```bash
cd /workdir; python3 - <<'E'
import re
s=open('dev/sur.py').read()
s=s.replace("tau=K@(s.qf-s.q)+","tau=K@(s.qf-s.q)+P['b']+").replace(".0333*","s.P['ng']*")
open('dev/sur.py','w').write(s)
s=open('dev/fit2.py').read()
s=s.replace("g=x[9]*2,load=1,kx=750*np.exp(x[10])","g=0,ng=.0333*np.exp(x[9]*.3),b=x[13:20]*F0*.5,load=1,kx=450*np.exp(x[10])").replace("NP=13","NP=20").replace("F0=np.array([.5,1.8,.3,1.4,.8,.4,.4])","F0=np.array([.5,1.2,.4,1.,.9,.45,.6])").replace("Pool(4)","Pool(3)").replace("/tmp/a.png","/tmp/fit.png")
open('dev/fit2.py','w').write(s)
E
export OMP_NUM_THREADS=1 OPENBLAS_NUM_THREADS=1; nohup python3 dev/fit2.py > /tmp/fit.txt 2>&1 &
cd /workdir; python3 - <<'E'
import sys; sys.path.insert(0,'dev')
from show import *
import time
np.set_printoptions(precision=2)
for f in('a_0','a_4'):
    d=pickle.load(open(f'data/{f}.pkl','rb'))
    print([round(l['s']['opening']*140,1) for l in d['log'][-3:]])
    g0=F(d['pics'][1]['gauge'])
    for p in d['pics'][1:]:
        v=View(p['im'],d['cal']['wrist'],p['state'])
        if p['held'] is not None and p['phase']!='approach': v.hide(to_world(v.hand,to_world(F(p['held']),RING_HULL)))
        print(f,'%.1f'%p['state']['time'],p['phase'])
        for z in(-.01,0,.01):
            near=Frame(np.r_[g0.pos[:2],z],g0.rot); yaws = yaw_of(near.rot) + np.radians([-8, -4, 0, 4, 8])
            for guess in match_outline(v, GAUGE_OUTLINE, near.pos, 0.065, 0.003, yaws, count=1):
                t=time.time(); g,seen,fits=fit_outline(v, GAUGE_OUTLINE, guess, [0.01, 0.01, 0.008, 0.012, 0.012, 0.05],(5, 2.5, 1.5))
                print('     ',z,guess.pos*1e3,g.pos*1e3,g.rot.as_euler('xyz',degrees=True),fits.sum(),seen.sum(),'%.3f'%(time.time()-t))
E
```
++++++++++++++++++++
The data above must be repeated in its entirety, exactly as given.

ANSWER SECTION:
```bash
cd /workdir; python3 - <<'E'
import re
s=open('dev/sur.py').read()
s=s.replace("tau=K@(s.qf-s.q)+","tau=K@(s.qf-s.q)+P['b']+").replace(".0333*","s.P['ng']*")
open('dev/sur.py','w').write(s)
s=open('dev/fit2.py').read()
s=s.replace("g=x[9]*2,load=1,kx=750*np.exp(x[10])","g=0,ng=.0333*np.exp(x[9]*.3),b=x[13:20]*F0*.5,load=1,kx=450*np.exp(x[10])").replace("NP=13","NP=20").replace("F0=np.array([.5,1.8,.3,1.4,.8,.4,.4])","F0=np.array([.5,1.2,.4,1.,.9,.45,.6])").replace("Pool(4)","Pool(3)").replace("/tmp/a.png","/tmp/fit.png")
open('dev/fit2.py','w').write(s)
E
export OMP_NUM_THREADS=1 OPENBLAS_NUM_THREADS=1; nohup python3 dev/fit2.py > /tmp/fit.txt 2>&1 &
cd /workdir; python3 - <<'E'
import sys; sys.path.insert(0,'dev')
from show import *
import time
np.set_printoptions(precision=2)
for f in('a_0','a_4'):
    d=pickle.load(open(f'data/{f}.pkl','rb'))
    print([round(l['s']['opening']*140,1) for l in d['log'][-3:]])
    g0=F(d['pics'][1]['gauge'])
    for p in d['pics'][1:]:
        v=View(p['im'],d['cal']['wrist'],p['state'])
        if p['held'] is not None and p['phase']!='approach': v.hide(to_world(v.hand,to_world(F(p['held']),RING_HULL)))
        print(f,'%.1f'%p['state']['time'],p['phase'])
        for z in(-.01,0,.01):
            near=Frame(np.r_[g0.pos[:2],z],g0.rot); yaws = yaw_of(near.rot) + np.radians([-8, -4, 0, 4, 8])
            for guess in match_outline(v, GAUGE_OUTLINE, near.pos, 0.065, 0.003, yaws, count=1):
                t=time.time(); g,seen,fits=fit_outline(v, GAUGE_OUTLINE, guess, [0.01, 0.01, 0.008, 0.012, 0.012, 0.05],(5, 2.5, 1.5))
                print('     ',z,guess.pos*1e3,g.pos*1e3,g.rot.as_euler('xyz',degrees=True),fits.sum(),seen.sum(),'%.3f'%(time.time()-t))
E
```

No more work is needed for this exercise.